Charlotte Godley (John Robert Godley’s wife – Founder of Canterbury) wrote proudly to her mother back in England about how her garden was coming along. She wasn’t as pleased about a gate that existed between her home and the Lyttelton Immigration Barracks. The gate was in constant use as the newly arrived settlers would seek her husband’s attention at all hours of the day and night.
The Lyttelton Immigration Barracks sat on the corner of Oxford Street and Norwich Quay, the Godley’s house sitting above on Sumner Road.
Constructed from timber imported from Australia, 4 barracks were built early 1850. They could hold 300 people so you can imagine when 700 or so settlers piled off the First Four Ships, a lot of tents and A-frame housing suddenly appeared to help with the overflow. By the end of 1851, 15 more ships carrying pilgrims had docked at Lyttelton.

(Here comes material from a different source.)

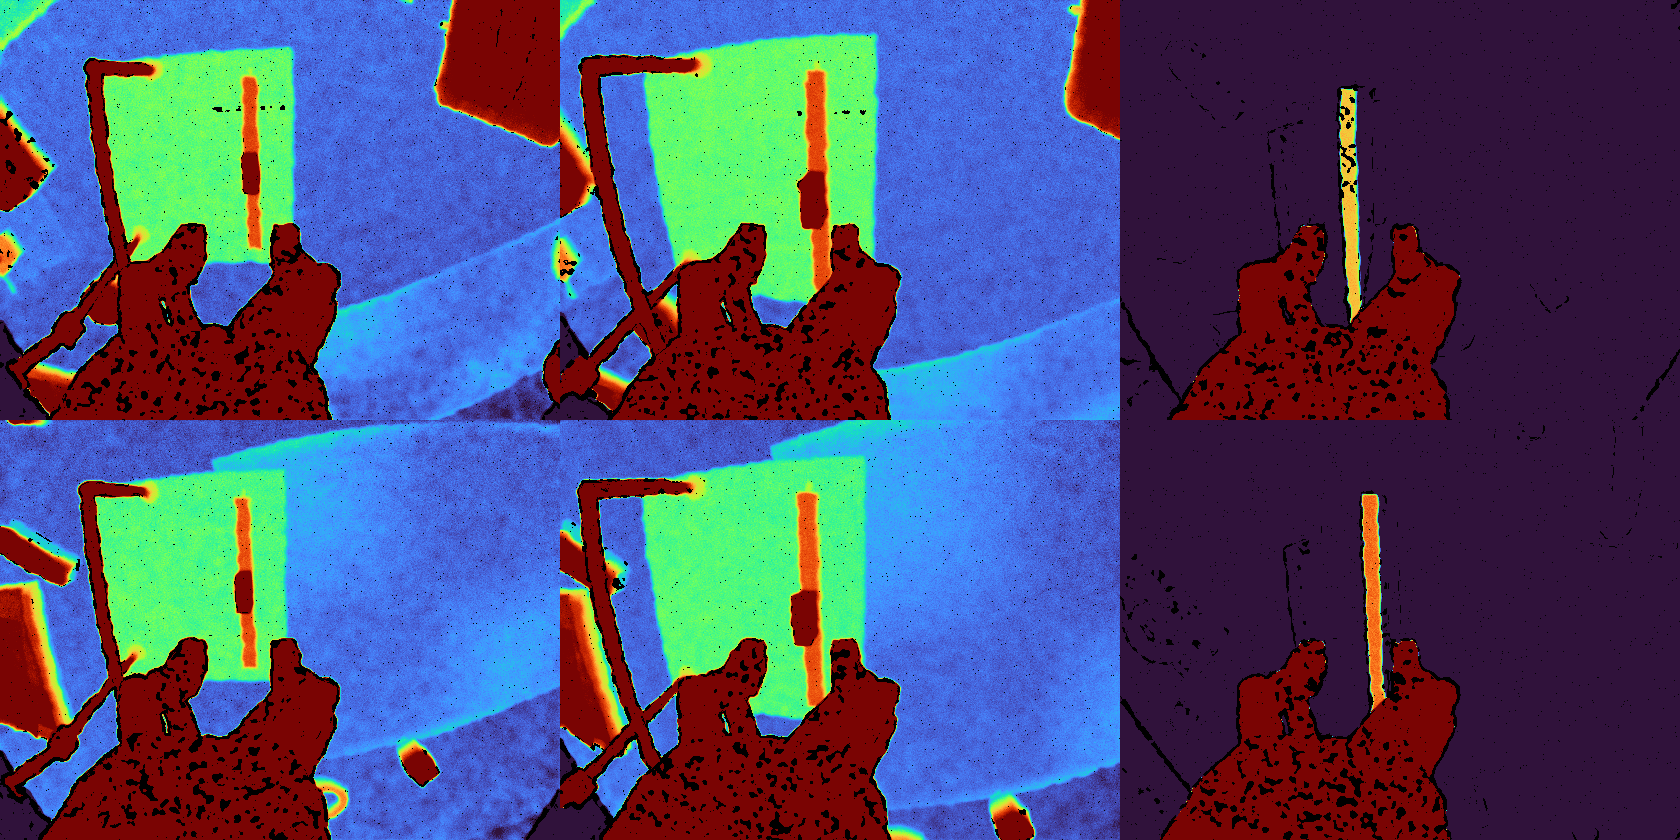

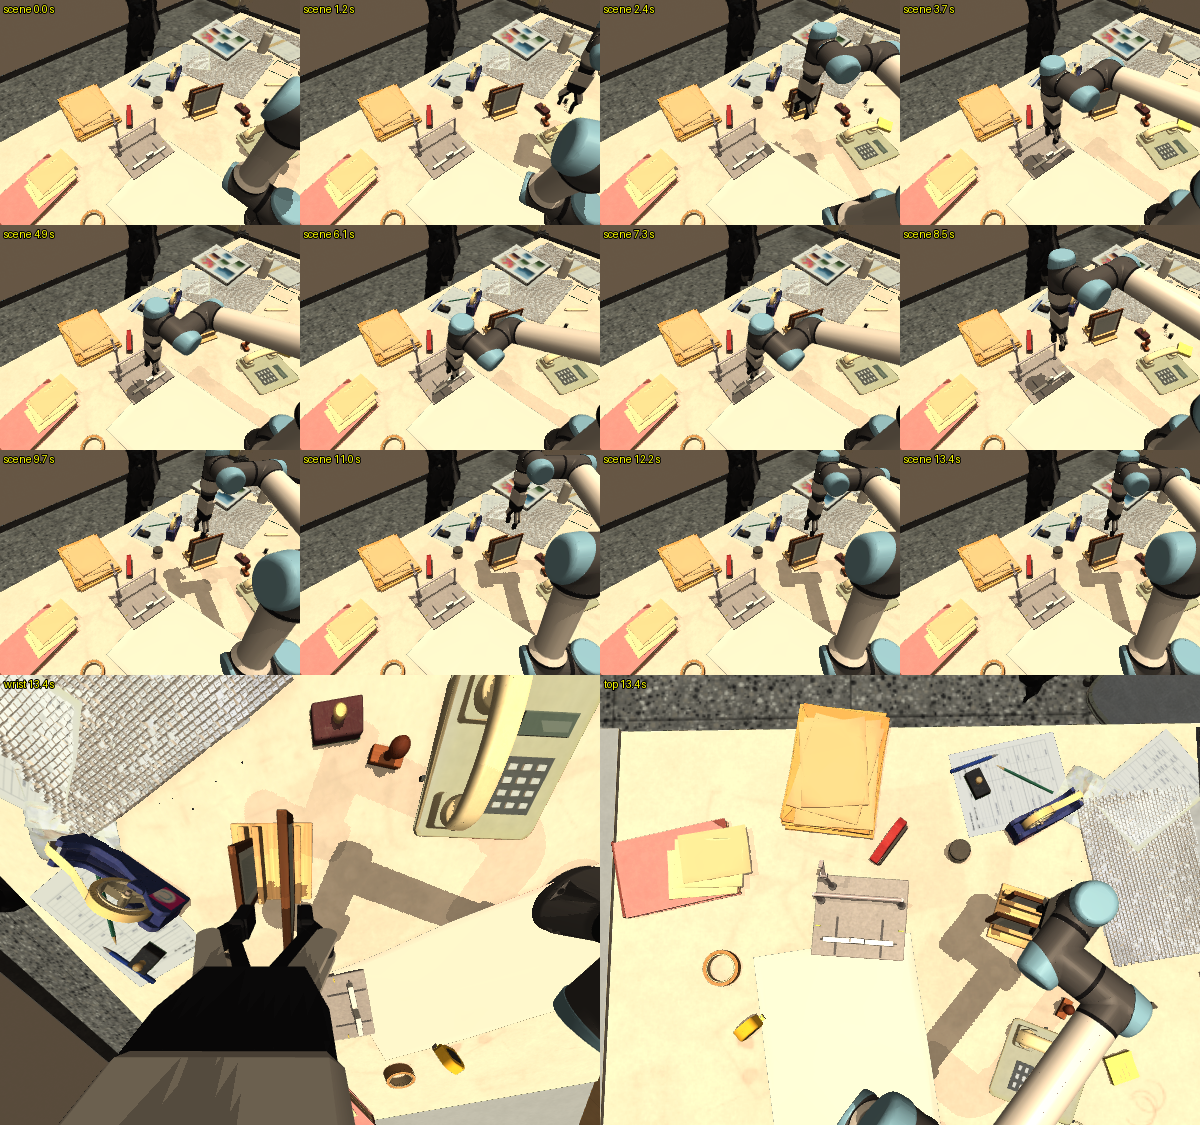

The barracks were centre of life about the Port, taking on the additional role as Canterbury’s first Library as each Canterbury Association ship brought with them about 2000 books each. The first land meeting took place there on 20th December 1850 and the Godley’s hosted a ball on its wooden floor boards early 1851. The school that would become known as Christ’s College also called the barracks home.
With the opening of immigration barracks at Market Square (now Victoria Square) and also at Addington – the Lyttelton barracks became unused and were knocked down in 1876, just 17 years after the arrival of the First Four Ships. This plaque that sits in this Lyttelton car park wall marks the site of these barracks.